Память возвращается плохо, а вышеупомянутая злополучная тишина начинает постепенно рассеиваться, заполняясь отборной руганью, звоном разбитого стекла и хриплым старческим кашлем. Чей-то уставший, севший голос заезженной пластинкой повторяет одинаковую в своей последовательности фразу, комкающуюся на конце глухим сплетением слов.
В очередном ругательстве почему-то отчетливо сквозит мольба, отчего Адонис нервно сглатывает. Собирая разбитую вдребезги волю, напрягает слух, пытаясь расслышать больше. Рвано выдыхает, хватая ртом воздух. Беззвучно кричит, давясь собственной слюной, вязко текущей по подбородку, пачкающей шею и мокрые от пота волосы.
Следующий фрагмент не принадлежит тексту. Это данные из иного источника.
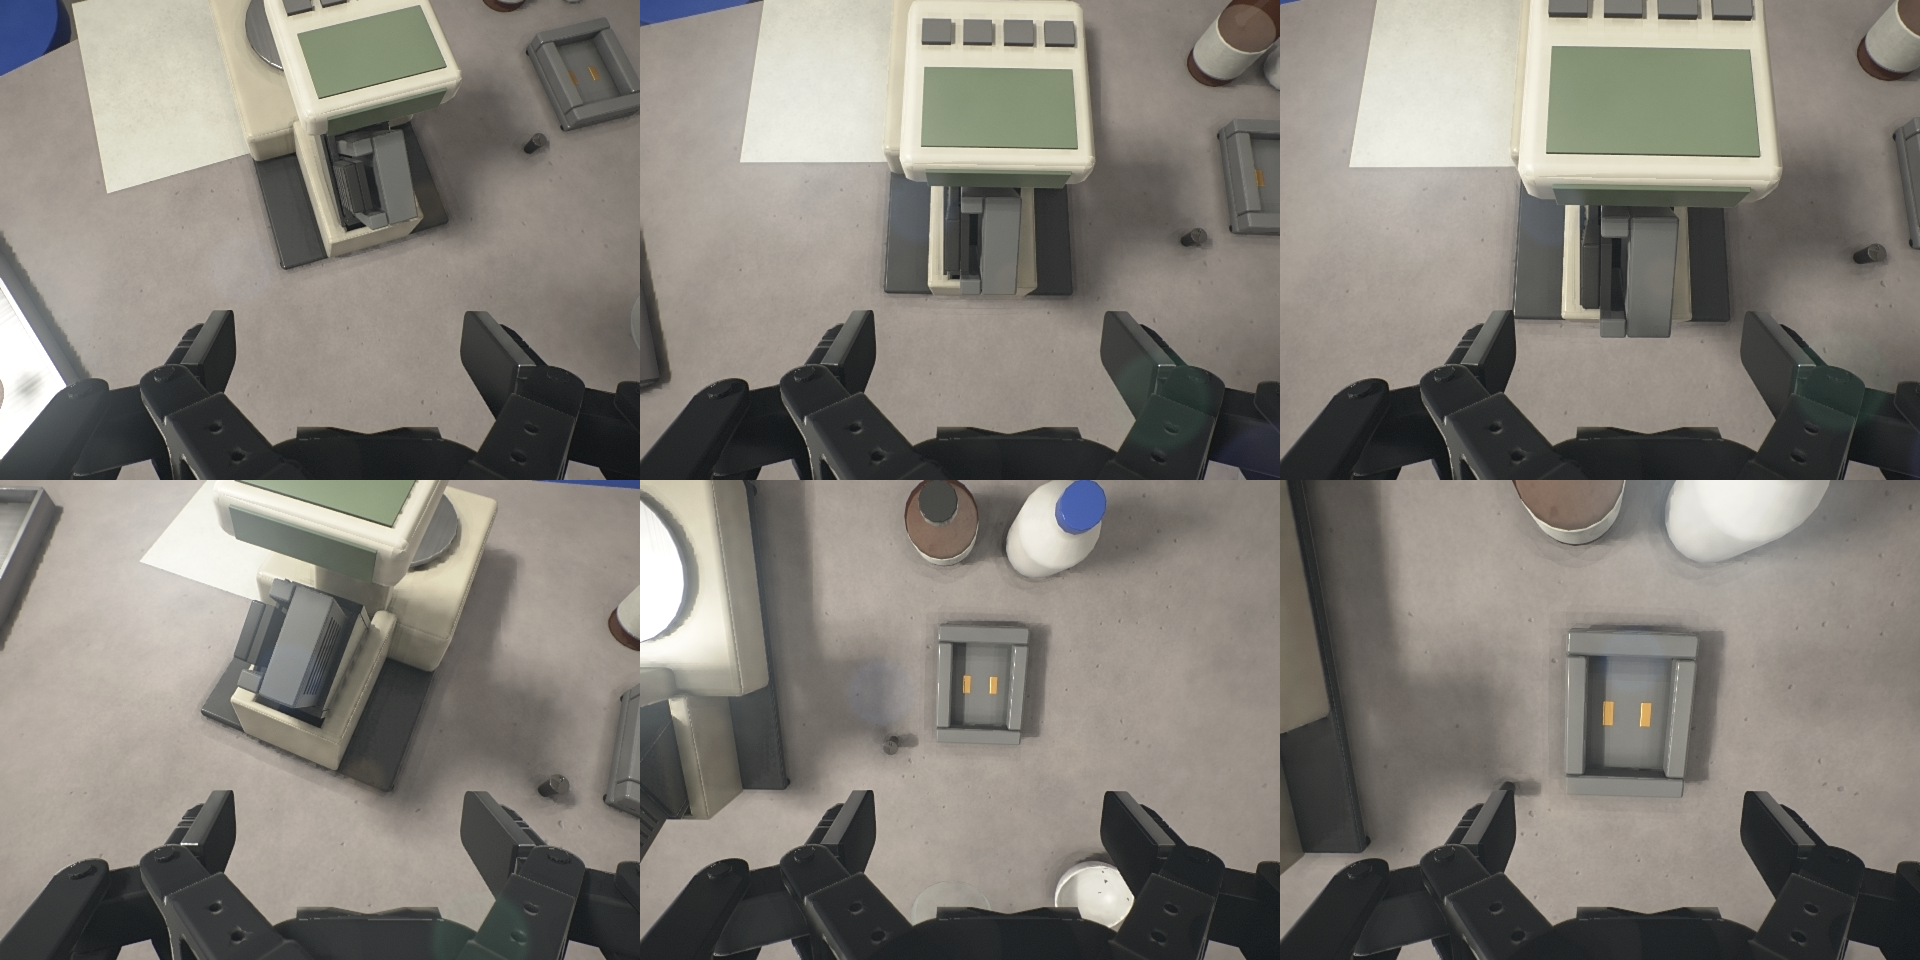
Худое тело выгибается дугой, а желудок распирает тошнота, подкатывая к горлу горькими волнами, словно вылизывающий берег прибой. Голова едва не лопается от нарастающего внутри гула, задевая, казалось бы, каждый нехитрый каналец в мозгу, отчего идея «сдохнуть» обретает оттенки благословения.
Мягкий толчок из ниоткуда заставляет ее вскрикнуть, проклиная открытые, но невидящие глаза. Кислая жидкость струиться между зубов, пока кто-то сдавливает челюсть, помогая выблевать остатки переваренной пищи куда-то вниз, предположительно на пол, потому что где-то рядом ворчливо проскальзывает слово «швабра», а в ответ раздраженное – «помою позже». Спустя какое-то время, когда блевать уже нечем, ее долго отпаивают ароматным отваром видимо целебных трав, бережно придерживая затылок. Тошнота незаметно потухает, а на лоб ложится смоченная в воде тряпка.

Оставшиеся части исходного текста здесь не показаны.